Nature reserve in Essex, England

Dengie nature reserve is a 12 sq. mi. (3,105 hectare) biological and geological Site of Special Scientific Interest between the estuaries of the Blackwater and Crouch near Bradwell-on-Sea in Essex. It is also a National Nature Reserve, a Special Protection Area, a Nature Conservation Review site, a Geological Conservation Review site and a Ramsar site.
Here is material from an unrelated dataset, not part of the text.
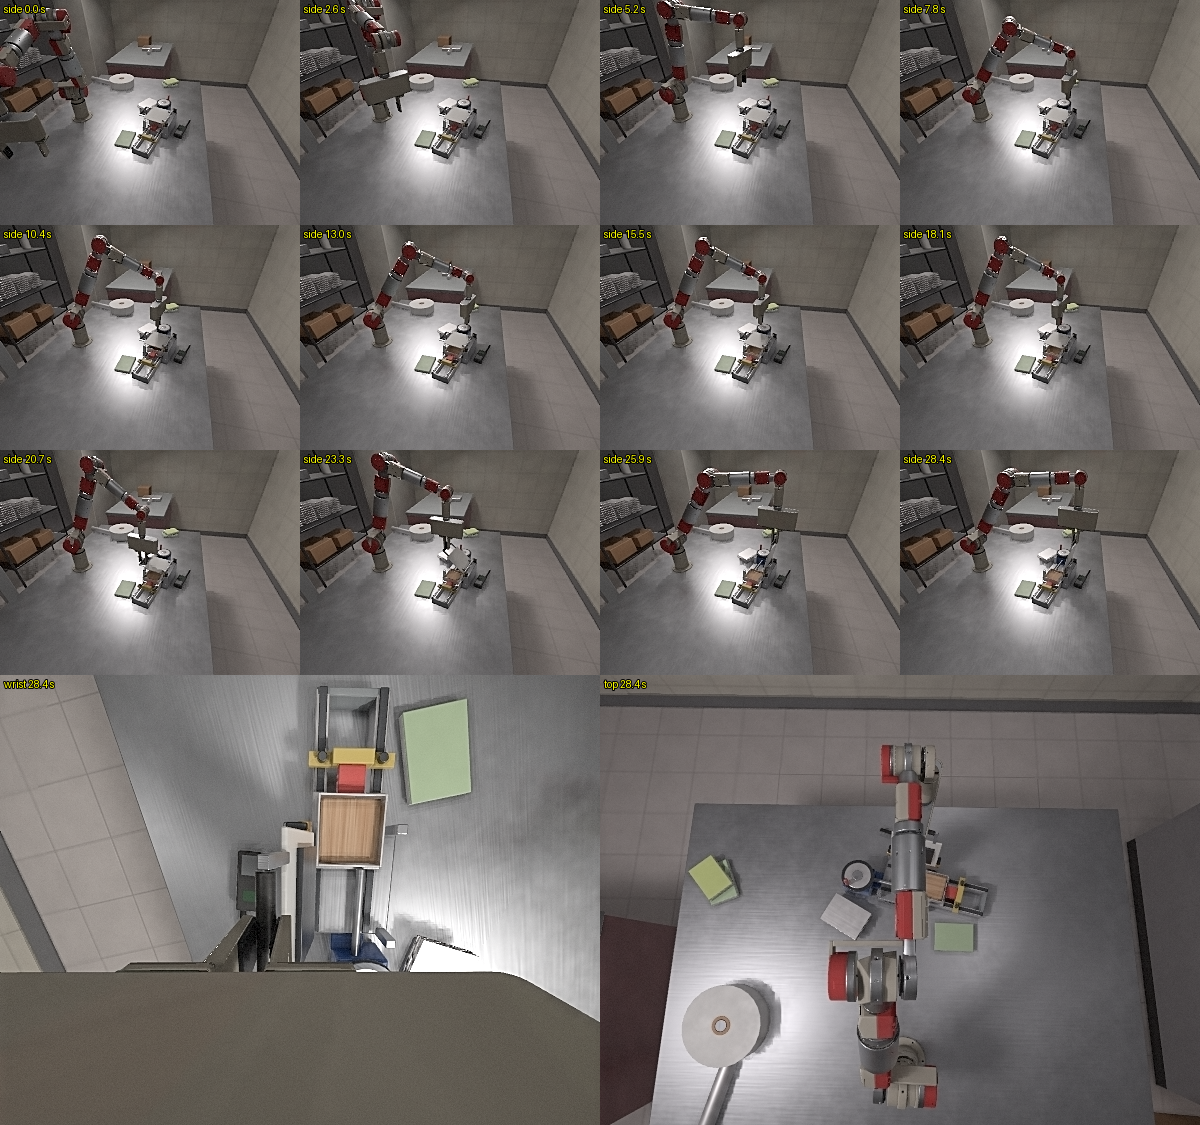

It is part of the Essex estuaries Special Area of Conservation. An area of 30 acres (12 hectares) is the Bradwell Shell Bank nature reserve, which is managed by the Essex Wildlife Trust.

It consists of large, remote area of tidal mud-flats and salt marshes at the eastern end of the Dengie peninsula . The Chapel of St Peter-on-the-Wall overlooks some of the site.

It is a wetland of international importance and provides habitats for:
- Bar-tailed godwit (Limosa lapponica)
- Hen harrier (Circus cyaneus)
- Grey plover (Pluvialis squatarola)
- Red knot (Calidris canutus)
- Black-tailed godwit (Limosa limosa islandica)
- Dunlin (Calidris alpina alpina)
- Northern lapwing (Vanellus vanellus)
- Oystercatcher (Haematopus ostralegus)
- Dark-bellied brent goose (Branta bernicla bernicla)
- Cormorant (Phalacrocorax carbo)
- Great crested grebe (Podiceps cristatus)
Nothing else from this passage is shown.